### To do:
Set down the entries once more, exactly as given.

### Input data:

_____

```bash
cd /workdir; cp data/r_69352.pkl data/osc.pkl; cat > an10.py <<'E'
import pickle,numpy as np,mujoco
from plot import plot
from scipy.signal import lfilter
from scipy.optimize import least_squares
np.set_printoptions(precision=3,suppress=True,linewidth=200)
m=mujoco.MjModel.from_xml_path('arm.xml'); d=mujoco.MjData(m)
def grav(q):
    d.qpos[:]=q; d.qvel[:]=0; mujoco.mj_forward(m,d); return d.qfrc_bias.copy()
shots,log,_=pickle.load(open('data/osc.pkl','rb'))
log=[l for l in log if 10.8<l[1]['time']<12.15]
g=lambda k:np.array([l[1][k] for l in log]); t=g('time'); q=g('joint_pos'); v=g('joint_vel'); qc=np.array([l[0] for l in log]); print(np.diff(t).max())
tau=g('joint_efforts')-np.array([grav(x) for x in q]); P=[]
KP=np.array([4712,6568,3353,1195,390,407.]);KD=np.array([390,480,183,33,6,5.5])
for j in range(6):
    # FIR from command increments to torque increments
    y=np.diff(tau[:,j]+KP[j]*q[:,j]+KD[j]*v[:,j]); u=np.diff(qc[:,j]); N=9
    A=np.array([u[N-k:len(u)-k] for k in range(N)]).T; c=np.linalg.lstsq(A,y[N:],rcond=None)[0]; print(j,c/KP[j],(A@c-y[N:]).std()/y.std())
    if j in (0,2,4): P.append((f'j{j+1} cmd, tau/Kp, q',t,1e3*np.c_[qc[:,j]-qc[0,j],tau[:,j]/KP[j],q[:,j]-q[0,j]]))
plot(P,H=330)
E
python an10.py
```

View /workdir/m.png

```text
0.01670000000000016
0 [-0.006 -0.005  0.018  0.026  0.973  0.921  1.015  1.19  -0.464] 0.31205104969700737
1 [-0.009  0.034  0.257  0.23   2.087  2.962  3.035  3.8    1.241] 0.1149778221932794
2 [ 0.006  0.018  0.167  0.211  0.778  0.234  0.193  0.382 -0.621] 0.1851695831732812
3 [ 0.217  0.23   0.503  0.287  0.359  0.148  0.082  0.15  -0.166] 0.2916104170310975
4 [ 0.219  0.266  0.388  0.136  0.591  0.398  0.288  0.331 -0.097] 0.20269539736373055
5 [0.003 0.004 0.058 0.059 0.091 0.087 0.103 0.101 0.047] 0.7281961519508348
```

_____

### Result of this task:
```bash
cd /workdir; cp data/r_69352.pkl data/osc.pkl; cat > an10.py <<'E'
import pickle,numpy as np,mujoco
from plot import plot
from scipy.signal import lfilter
from scipy.optimize import least_squares
np.set_printoptions(precision=3,suppress=True,linewidth=200)
m=mujoco.MjModel.from_xml_path('arm.xml'); d=mujoco.MjData(m)
def grav(q):
    d.qpos[:]=q; d.qvel[:]=0; mujoco.mj_forward(m,d); return d.qfrc_bias.copy()
shots,log,_=pickle.load(open('data/osc.pkl','rb'))
log=[l for l in log if 10.8<l[1]['time']<12.15]
g=lambda k:np.array([l[1][k] for l in log]); t=g('time'); q=g('joint_pos'); v=g('joint_vel'); qc=np.array([l[0] for l in log]); print(np.diff(t).max())
tau=g('joint_efforts')-np.array([grav(x) for x in q]); P=[]
KP=np.array([4712,6568,3353,1195,390,407.]);KD=np.array([390,480,183,33,6,5.5])
for j in range(6):
    # FIR from command increments to torque increments
    y=np.diff(tau[:,j]+KP[j]*q[:,j]+KD[j]*v[:,j]); u=np.diff(qc[:,j]); N=9
    A=np.array([u[N-k:len(u)-k] for k in range(N)]).T; c=np.linalg.lstsq(A,y[N:],rcond=None)[0]; print(j,c/KP[j],(A@c-y[N:]).std()/y.std())
    if j in (0,2,4): P.append((f'j{j+1} cmd, tau/Kp, q',t,1e3*np.c_[qc[:,j]-qc[0,j],tau[:,j]/KP[j],q[:,j]-q[0,j]]))
plot(P,H=330)
E
python an10.py
```

View /workdir/m.png

```text
0.01670000000000016
0 [-0.006 -0.005  0.018  0.026  0.973  0.921  1.015  1.19  -0.464] 0.31205104969700737
1 [-0.009  0.034  0.257  0.23   2.087  2.962  3.035  3.8    1.241] 0.1149778221932794
2 [ 0.006  0.018  0.167  0.211  0.778  0.234  0.193  0.382 -0.621] 0.1851695831732812
3 [ 0.217  0.23   0.503  0.287  0.359  0.148  0.082  0.15  -0.166] 0.2916104170310975
4 [ 0.219  0.266  0.388  0.136  0.591  0.398  0.288  0.331 -0.097] 0.20269539736373055
5 [0.003 0.004 0.058 0.059 0.091 0.087 0.103 0.101 0.047] 0.7281961519508348
```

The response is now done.